In 2025, an estimated 13.5 million “zero dose” children will not receive a single vaccine in their first year, including 679,000 Indian children, according to the World Health Organization and UNICEF annual estimates of national immunization coverage (WUENIC) released on Wednesday. Nigeria topped the list with 2.2 million unvaccinated children.

However, 90% of infants globally – or approximately 116 million – received at least one dose of the diphtheria, tetanus, and pertussis (DTP) vaccine, and 85% – or 110 million – completed the full three-dose series, according to the report.
While both indicators rose by one percentage point from the previous year, global coverage remains one point below 2019 levels – and has been hovering within the same narrow range since 2009.
While the zero-dose numbers for children represent nearly 750,000 fewer children than the previous year, the report said the progress is offset by a rise in the number of children who start the schedule but do not complete it. She added that most of these children live in countries where national immunization programs receive support from the Gavi vaccine alliance.
Globally, it is estimated that 7.3 million infants have received the first dose of MMR but have dropped out before receiving the first dose of measles. This dropout rate contributed to discontinuation of measles coverage, with 84% of children receiving the first measles dose (MCV1) and 77% receiving the second dose (MCV2). Both numbers are well below the 95% threshold required to prevent the spread of this highly contagious virus. 57 countries also reported a major or devastating measles outbreak in 2025.
“Governments and health workers have helped global vaccination rates recover after falling dramatically during the COVID-19 pandemic,” said Katherine Russell, UNICEF Executive Director.
“But millions of vulnerable children remain unprotected due to conflict, displacement and poverty. We must reach every child, and we must rebuild trust where it is weakening. No child should suffer from a disease that can be prevented with a simple vaccine.”
Data from 195 countries show that 100 have maintained coverage of at least 90% with three doses of DDT since 2019, with little progress made in expanding this group. Of the countries with coverage below 90% in 2019, 30 have improved their rates over the past six years, but 65 are stagnating or falling behind, including 13 fragile, conflict-affected or at-risk states.

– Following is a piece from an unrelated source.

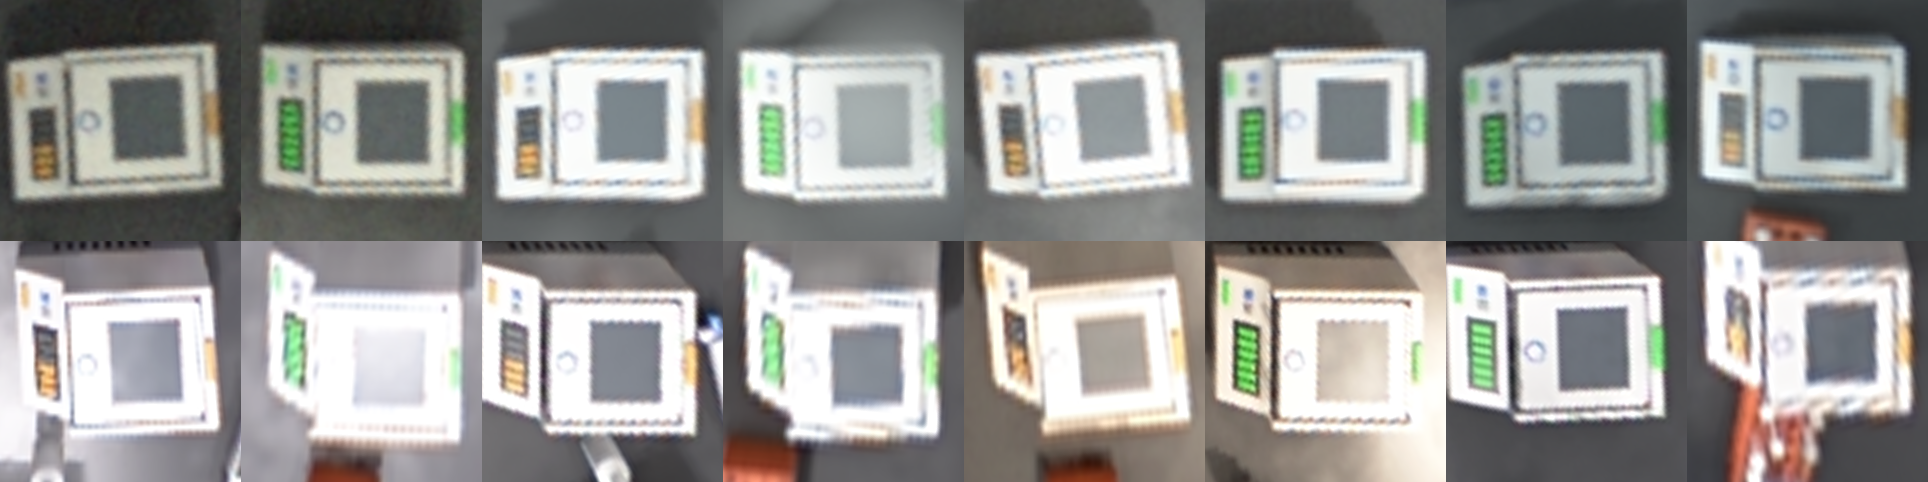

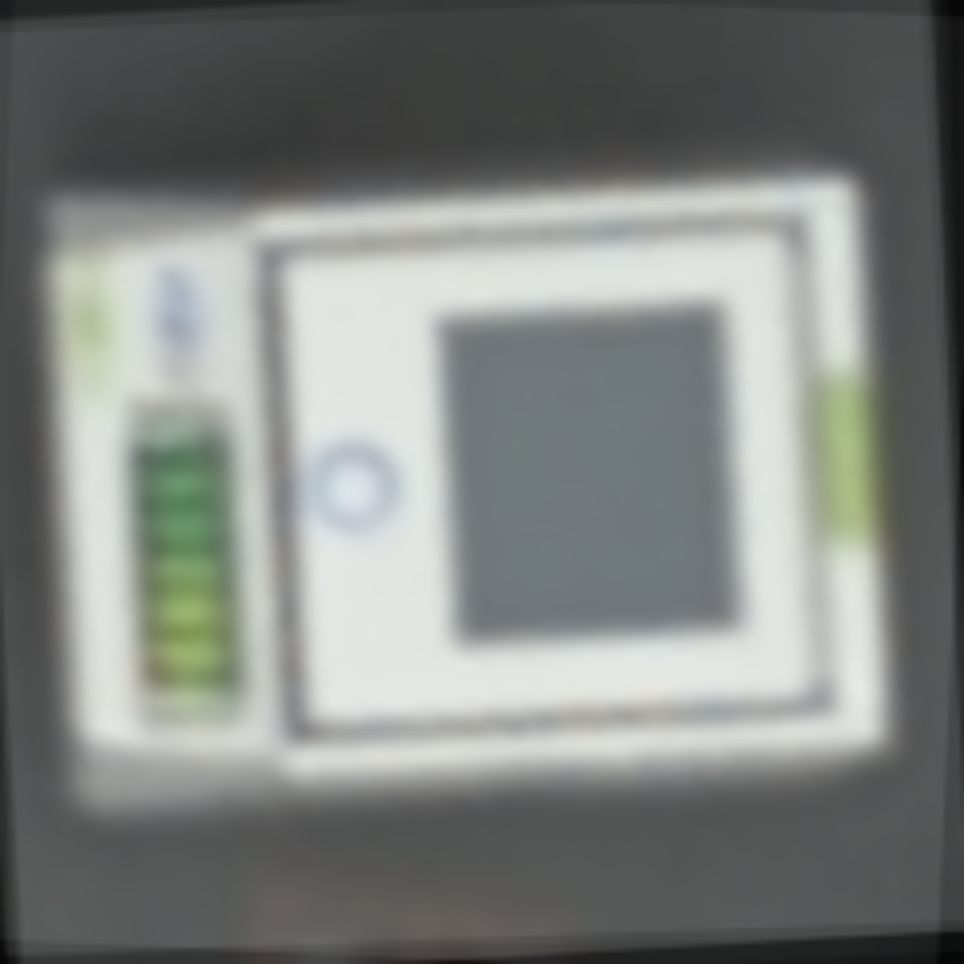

The report highlights a worrying trend that in middle- and high-income countries, even when vaccines are fully available, coverage is declining amid shifting political commitment, structural challenges, or rising hesitancy.
“Every child, whether born into wealth or poverty, peace or conflict, deserves the life-giving protection that vaccines provide,” said Tedros Adhanom Ghebreyesus, Director-General of the World Health Organization. “Immunization is one of the most cost-effective, most equitable and most reliable interventions to protect children’s health and well-being.” “Our greatest safety begins with ensuring that everyone, wherever they are, is protected from the deadly diseases that vaccines can prevent.”
The report said that WHO and UNICEF are working with the Global Alliance for Vaccines and Immunization (GAVI) and other partners to achieve the goal of the Global Immunization Agenda 2030 (IA2030) to ensure that vaccines reach everyone, everywhere, and at all ages.